11... d6? with the idea of finishing development with Be6, Qd7, and 0-0-0 fails to 12. Bb5+! with a quick mate. 

11... c5? 12. Bc4 and the white king will find safety on d3.

12. bxa5! 

12. Bg5 f6 13. Be2 Qe7 14. Bh5+ Kd8 15. Nf7+ 

15... Rxf7 16. Bxf7 axb4+ 17. Kd3 Qd6+ 18. Ke2 fxg5 19.Qg8+ Ke7 20. Rd1 (20. Re1 Nc2!) 20... b6 21. Qe8+ Kf6 22. Rxd6+ cxd6 23. Qh8+ Kxf7 24. Qxh7+ and Black has three pieces for the queen and counter chances. 

12... Qe7 

12... Rxa5 13. Bg5! f6 14. Bh6 Qe7 15. Qxe7+ Kxe7 16. Bxf8+ Kxf8 17. Nc4! with a better ending for White.

13. Bc4 d5 14. Bxd5? More in the spirit of aggression and the position is 14. Bh6!, keeping the initiative and good winning chances. 
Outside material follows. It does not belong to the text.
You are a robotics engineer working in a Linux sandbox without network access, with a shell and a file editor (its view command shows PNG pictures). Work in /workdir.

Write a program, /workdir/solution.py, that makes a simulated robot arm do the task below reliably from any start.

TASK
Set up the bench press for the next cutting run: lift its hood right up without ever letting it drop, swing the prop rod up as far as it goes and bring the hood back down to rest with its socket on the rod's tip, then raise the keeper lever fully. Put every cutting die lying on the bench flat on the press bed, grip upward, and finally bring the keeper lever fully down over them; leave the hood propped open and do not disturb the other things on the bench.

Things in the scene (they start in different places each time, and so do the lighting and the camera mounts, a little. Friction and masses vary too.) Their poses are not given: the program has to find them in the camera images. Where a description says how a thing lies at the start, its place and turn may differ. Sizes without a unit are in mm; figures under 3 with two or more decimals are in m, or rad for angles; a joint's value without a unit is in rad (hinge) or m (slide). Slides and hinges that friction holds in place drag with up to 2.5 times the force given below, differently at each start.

14... Qc5+ 15. Bc4? The crucial mistake. 15. Nc4 is necessary. If 15... Qxd5 16. Bh6 

15... Be6 16. Rd1 Qxa5+ 17. b4 Qa4 18. Rd2 Bxc4 19. Nxf7 Qb3+ 20. Kd4 Bxf7 21. Re2+ Kd7 22. Rd2 Rae8 23. Kc5+ Kc8 24. Qd4 Qe6 

24... Re5+ 25. Qxe5 Qc4# would have been quicker, but this oversight doesn't change the result. White resigns (0-1).

Ignatz Hermann Korner


This book was written by Ignaz Hermann Korner (link in German), the longtime president of Hakoah in Vienna, Austria. Herbert Halsegger, who is researching and is interested in the Jewish players and chess club of Hakoah in Graz, Austria, notes in an email to us, Korner organized the international tournament in Vienna in 1928, where many strong Jewish players played, as reported in the Wiener Schach-Zeitung (No. 5, 1928, pp. 69ff):  

This is especially interesting for chess in Palestine and Israel since, as Halsegger notes, the players included Wolf, Beutum, and Glass, who later emigrated to Palestine, as did Korner himself, in 1938.